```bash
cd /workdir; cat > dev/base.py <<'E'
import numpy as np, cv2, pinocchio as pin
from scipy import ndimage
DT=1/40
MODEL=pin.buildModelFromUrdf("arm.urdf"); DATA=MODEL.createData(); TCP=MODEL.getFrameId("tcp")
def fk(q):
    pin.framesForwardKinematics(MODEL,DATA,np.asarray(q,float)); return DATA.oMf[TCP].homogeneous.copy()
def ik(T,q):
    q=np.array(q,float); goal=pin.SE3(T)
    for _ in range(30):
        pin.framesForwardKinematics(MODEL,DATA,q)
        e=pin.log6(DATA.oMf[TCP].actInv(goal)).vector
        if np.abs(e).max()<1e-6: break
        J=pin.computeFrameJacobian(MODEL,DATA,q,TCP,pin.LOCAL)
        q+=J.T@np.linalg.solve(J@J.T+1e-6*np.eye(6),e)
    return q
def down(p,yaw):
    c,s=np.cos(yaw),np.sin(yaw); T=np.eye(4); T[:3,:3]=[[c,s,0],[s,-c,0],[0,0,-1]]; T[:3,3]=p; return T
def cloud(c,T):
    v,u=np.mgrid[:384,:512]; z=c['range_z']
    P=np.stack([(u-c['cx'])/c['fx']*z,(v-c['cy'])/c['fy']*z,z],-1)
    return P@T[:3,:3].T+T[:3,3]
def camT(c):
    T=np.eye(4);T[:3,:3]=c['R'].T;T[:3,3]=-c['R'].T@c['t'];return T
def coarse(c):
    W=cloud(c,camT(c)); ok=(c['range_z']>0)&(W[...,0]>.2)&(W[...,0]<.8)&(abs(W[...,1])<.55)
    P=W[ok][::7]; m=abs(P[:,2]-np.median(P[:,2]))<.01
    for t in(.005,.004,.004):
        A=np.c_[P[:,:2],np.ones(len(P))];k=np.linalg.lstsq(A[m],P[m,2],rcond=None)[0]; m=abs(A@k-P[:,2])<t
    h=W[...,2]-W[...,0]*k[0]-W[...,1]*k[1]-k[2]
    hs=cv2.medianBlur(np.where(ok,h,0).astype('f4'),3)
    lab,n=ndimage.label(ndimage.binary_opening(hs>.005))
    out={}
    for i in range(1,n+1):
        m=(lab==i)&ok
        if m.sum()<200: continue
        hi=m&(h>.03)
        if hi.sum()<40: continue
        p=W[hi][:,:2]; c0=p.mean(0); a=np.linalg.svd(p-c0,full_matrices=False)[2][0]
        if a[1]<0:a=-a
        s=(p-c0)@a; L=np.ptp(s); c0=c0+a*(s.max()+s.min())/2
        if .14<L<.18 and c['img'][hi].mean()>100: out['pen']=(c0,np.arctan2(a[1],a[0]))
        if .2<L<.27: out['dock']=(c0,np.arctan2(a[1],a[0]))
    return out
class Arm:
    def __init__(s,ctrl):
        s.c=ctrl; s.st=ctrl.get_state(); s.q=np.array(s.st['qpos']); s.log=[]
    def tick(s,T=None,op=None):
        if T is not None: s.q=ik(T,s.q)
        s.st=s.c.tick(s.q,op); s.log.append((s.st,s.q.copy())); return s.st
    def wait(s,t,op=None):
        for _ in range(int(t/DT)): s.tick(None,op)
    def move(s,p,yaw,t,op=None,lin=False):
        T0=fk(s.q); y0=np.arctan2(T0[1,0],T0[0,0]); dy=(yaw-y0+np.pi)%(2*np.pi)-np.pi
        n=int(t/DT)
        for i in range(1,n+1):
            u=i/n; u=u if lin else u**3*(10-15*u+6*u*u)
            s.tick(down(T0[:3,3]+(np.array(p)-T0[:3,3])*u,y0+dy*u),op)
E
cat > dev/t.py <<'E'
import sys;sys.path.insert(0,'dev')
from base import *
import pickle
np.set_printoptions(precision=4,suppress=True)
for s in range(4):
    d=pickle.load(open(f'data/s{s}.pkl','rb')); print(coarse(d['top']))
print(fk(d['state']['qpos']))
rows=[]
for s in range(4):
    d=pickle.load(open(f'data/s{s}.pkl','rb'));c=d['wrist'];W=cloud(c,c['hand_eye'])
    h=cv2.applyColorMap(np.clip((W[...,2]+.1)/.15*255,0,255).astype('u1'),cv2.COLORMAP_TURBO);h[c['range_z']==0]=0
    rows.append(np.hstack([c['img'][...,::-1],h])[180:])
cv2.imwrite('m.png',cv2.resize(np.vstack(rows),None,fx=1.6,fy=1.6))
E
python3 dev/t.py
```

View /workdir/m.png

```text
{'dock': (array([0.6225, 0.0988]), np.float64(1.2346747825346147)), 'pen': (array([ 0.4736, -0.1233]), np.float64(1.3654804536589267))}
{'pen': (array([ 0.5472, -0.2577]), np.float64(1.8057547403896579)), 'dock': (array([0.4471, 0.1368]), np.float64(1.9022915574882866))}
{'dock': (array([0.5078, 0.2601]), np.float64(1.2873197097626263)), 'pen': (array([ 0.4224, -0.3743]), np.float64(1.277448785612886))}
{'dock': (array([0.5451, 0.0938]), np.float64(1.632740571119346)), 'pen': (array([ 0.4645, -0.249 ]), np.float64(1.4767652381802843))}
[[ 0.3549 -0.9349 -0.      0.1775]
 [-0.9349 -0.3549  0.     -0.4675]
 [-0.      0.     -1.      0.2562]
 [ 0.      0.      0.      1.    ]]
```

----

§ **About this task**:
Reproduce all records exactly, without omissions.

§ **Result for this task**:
```bash
cd /workdir; cat > dev/base.py <<'E'
import numpy as np, cv2, pinocchio as pin
from scipy import ndimage
DT=1/40
MODEL=pin.buildModelFromUrdf("arm.urdf"); DATA=MODEL.createData(); TCP=MODEL.getFrameId("tcp")
def fk(q):
    pin.framesForwardKinematics(MODEL,DATA,np.asarray(q,float)); return DATA.oMf[TCP].homogeneous.copy()
def ik(T,q):
    q=np.array(q,float); goal=pin.SE3(T)
    for _ in range(30):
        pin.framesForwardKinematics(MODEL,DATA,q)
        e=pin.log6(DATA.oMf[TCP].actInv(goal)).vector
        if np.abs(e).max()<1e-6: break
        J=pin.computeFrameJacobian(MODEL,DATA,q,TCP,pin.LOCAL)
        q+=J.T@np.linalg.solve(J@J.T+1e-6*np.eye(6),e)
    return q
def down(p,yaw):
    c,s=np.cos(yaw),np.sin(yaw); T=np.eye(4); T[:3,:3]=[[c,s,0],[s,-c,0],[0,0,-1]]; T[:3,3]=p; return T
def cloud(c,T):
    v,u=np.mgrid[:384,:512]; z=c['range_z']
    P=np.stack([(u-c['cx'])/c['fx']*z,(v-c['cy'])/c['fy']*z,z],-1)
    return P@T[:3,:3].T+T[:3,3]
def camT(c):
    T=np.eye(4);T[:3,:3]=c['R'].T;T[:3,3]=-c['R'].T@c['t'];return T
def coarse(c):
    W=cloud(c,camT(c)); ok=(c['range_z']>0)&(W[...,0]>.2)&(W[...,0]<.8)&(abs(W[...,1])<.55)
    P=W[ok][::7]; m=abs(P[:,2]-np.median(P[:,2]))<.01
    for t in(.005,.004,.004):
        A=np.c_[P[:,:2],np.ones(len(P))];k=np.linalg.lstsq(A[m],P[m,2],rcond=None)[0]; m=abs(A@k-P[:,2])<t
    h=W[...,2]-W[...,0]*k[0]-W[...,1]*k[1]-k[2]
    hs=cv2.medianBlur(np.where(ok,h,0).astype('f4'),3)
    lab,n=ndimage.label(ndimage.binary_opening(hs>.005))
    out={}
    for i in range(1,n+1):
        m=(lab==i)&ok
        if m.sum()<200: continue
        hi=m&(h>.03)
        if hi.sum()<40: continue
        p=W[hi][:,:2]; c0=p.mean(0); a=np.linalg.svd(p-c0,full_matrices=False)[2][0]
        if a[1]<0:a=-a
        s=(p-c0)@a; L=np.ptp(s); c0=c0+a*(s.max()+s.min())/2
        if .14<L<.18 and c['img'][hi].mean()>100: out['pen']=(c0,np.arctan2(a[1],a[0]))
        if .2<L<.27: out['dock']=(c0,np.arctan2(a[1],a[0]))
    return out
class Arm:
    def __init__(s,ctrl):
        s.c=ctrl; s.st=ctrl.get_state(); s.q=np.array(s.st['qpos']); s.log=[]
    def tick(s,T=None,op=None):
        if T is not None: s.q=ik(T,s.q)
        s.st=s.c.tick(s.q,op); s.log.append((s.st,s.q.copy())); return s.st
    def wait(s,t,op=None):
        for _ in range(int(t/DT)): s.tick(None,op)
    def move(s,p,yaw,t,op=None,lin=False):
        T0=fk(s.q); y0=np.arctan2(T0[1,0],T0[0,0]); dy=(yaw-y0+np.pi)%(2*np.pi)-np.pi
        n=int(t/DT)
        for i in range(1,n+1):
            u=i/n; u=u if lin else u**3*(10-15*u+6*u*u)
            s.tick(down(T0[:3,3]+(np.array(p)-T0[:3,3])*u,y0+dy*u),op)
E
cat > dev/t.py <<'E'
import sys;sys.path.insert(0,'dev')
from base import *
import pickle
np.set_printoptions(precision=4,suppress=True)
for s in range(4):
    d=pickle.load(open(f'data/s{s}.pkl','rb')); print(coarse(d['top']))
print(fk(d['state']['qpos']))
rows=[]
for s in range(4):
    d=pickle.load(open(f'data/s{s}.pkl','rb'));c=d['wrist'];W=cloud(c,c['hand_eye'])
    h=cv2.applyColorMap(np.clip((W[...,2]+.1)/.15*255,0,255).astype('u1'),cv2.COLORMAP_TURBO);h[c['range_z']==0]=0
    rows.append(np.hstack([c['img'][...,::-1],h])[180:])
cv2.imwrite('m.png',cv2.resize(np.vstack(rows),None,fx=1.6,fy=1.6))
E
python3 dev/t.py
```

View /workdir/m.png

```text
{'dock': (array([0.6225, 0.0988]), np.float64(1.2346747825346147)), 'pen': (array([ 0.4736, -0.1233]), np.float64(1.3654804536589267))}
{'pen': (array([ 0.5472, -0.2577]), np.float64(1.8057547403896579)), 'dock': (array([0.4471, 0.1368]), np.float64(1.9022915574882866))}
{'dock': (array([0.5078, 0.2601]), np.float64(1.2873197097626263)), 'pen': (array([ 0.4224, -0.3743]), np.float64(1.277448785612886))}
{'dock': (array([0.5451, 0.0938]), np.float64(1.632740571119346)), 'pen': (array([ 0.4645, -0.249 ]), np.float64(1.4767652381802843))}
[[ 0.3549 -0.9349 -0.      0.1775]
 [-0.9349 -0.3549  0.     -0.4675]
 [-0.      0.     -1.      0.2562]
 [ 0.      0.      0.      1.    ]]
```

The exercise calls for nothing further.